As well as Neill and Fishburne’s lantern-jawed hero, the cast includes Brit stalwarts Joely Richardson, Jon Pertwee, Jason Isaacs (hello) and Kathleen Quinlan. Of course, Neill is the standout. Doctor Weir is already a few sandwiches short of a picnic before the film starts – just look at the ship he’s designed, for Pete’s sake. The astrophysicist becomes increasingly unhinged, but Neill brings out a tragic quality and psychological brittleness to the role, meaning the scientist isn’t an outright villain and more a man with deep-seated guilt over the death of his wife. As the only person given an interesting arc in the drama, Neill does wonders with the material he was given, turning tripe into Tarkovsky.
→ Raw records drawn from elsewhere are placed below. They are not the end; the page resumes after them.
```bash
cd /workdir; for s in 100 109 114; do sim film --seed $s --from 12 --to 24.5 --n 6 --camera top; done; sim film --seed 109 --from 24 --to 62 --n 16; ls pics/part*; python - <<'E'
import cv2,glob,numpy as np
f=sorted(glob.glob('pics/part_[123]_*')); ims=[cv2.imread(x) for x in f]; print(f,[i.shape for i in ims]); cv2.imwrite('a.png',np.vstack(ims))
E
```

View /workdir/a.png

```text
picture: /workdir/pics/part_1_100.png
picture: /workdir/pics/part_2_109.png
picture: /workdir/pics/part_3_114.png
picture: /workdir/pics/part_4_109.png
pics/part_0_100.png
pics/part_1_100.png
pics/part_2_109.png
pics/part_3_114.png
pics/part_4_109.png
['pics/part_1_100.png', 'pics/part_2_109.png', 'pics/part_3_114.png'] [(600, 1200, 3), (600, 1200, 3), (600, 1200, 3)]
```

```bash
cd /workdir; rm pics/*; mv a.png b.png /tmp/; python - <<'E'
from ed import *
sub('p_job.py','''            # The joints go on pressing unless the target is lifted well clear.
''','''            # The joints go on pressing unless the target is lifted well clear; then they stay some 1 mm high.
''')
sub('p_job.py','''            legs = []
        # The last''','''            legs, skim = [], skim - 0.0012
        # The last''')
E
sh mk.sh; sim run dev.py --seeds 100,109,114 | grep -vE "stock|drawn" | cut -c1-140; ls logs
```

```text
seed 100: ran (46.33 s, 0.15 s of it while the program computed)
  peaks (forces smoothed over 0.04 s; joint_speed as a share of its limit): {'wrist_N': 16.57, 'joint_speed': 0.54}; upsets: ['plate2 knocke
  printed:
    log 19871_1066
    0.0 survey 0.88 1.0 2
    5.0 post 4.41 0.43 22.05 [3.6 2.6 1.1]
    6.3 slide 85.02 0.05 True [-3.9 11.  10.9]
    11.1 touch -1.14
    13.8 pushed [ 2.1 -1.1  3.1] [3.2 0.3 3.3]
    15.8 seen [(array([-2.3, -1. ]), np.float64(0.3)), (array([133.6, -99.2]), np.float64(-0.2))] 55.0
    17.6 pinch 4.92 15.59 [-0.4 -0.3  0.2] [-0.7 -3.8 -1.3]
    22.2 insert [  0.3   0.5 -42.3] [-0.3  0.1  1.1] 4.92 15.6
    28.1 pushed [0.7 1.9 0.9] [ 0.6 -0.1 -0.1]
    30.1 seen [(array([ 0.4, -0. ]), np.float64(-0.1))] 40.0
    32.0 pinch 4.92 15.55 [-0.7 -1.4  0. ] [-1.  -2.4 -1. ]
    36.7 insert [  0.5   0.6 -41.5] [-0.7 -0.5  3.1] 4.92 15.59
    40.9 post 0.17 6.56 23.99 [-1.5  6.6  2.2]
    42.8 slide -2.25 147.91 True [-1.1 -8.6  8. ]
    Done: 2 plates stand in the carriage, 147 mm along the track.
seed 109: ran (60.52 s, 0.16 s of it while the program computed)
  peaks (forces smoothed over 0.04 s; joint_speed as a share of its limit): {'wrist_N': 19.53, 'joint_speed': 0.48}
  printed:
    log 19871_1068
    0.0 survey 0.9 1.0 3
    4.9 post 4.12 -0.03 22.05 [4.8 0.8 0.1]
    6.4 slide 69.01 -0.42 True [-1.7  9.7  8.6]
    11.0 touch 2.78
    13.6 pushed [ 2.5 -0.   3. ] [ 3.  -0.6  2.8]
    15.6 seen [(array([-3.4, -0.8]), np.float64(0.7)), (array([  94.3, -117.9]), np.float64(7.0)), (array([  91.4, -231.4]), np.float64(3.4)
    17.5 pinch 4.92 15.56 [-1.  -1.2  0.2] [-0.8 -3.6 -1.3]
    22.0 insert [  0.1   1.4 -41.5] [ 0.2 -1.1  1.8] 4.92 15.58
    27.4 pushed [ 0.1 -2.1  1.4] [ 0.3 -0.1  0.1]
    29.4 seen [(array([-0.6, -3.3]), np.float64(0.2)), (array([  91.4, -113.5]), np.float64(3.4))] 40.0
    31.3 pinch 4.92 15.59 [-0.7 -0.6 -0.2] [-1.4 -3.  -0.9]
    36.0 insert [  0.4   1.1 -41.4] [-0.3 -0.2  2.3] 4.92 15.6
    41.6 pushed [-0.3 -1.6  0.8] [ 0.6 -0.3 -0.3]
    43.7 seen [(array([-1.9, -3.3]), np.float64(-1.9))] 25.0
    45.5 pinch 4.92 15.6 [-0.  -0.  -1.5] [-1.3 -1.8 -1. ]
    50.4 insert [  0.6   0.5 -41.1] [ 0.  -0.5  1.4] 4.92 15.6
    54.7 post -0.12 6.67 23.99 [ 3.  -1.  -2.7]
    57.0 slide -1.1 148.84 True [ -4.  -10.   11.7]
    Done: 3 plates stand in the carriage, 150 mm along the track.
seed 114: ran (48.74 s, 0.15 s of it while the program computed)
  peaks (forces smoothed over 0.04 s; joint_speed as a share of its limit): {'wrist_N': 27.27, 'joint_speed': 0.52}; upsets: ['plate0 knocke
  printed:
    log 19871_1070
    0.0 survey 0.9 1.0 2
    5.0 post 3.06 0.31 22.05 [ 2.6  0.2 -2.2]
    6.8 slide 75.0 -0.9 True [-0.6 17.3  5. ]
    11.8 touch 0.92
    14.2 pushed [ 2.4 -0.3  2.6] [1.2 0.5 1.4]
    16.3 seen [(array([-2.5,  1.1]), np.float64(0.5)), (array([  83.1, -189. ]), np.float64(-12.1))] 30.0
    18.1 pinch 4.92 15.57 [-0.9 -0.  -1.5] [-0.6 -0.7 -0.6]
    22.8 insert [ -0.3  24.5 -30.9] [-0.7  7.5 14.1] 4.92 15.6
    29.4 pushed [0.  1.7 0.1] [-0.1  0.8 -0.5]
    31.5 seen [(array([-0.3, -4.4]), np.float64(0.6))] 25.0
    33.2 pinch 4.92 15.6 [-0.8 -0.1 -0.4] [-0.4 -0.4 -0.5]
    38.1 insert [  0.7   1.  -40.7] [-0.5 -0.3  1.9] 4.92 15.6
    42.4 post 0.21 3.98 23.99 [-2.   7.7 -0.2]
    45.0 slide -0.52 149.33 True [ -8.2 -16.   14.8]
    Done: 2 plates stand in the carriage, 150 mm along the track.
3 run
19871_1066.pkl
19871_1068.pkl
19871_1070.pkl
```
What Event Horizon has most of all is plenty of expressionist horror style and ace practical effects, with a gothic vibe that is compelling and memorably ghoulish. These elements, along with Neill’s excellent performance, get the movie over the line and provide to this day its curiosity value as a cult hit. If the proposed Amazon TV reboot comes to pass, there is certainly enough scope and places for Event Horizon to go. ‘Stargate meets Hellraiser’ is what Anderson no doubt intended, but Paramount was too put off by the debauchery and violence inherent in the premise. The vaunted Director’s Cut is lost and likely will be forever, so a web series might allow the makers (director Adam Wingard is currently attached) to do the concept justice. In space, no one can hear you scream in iffy Latin.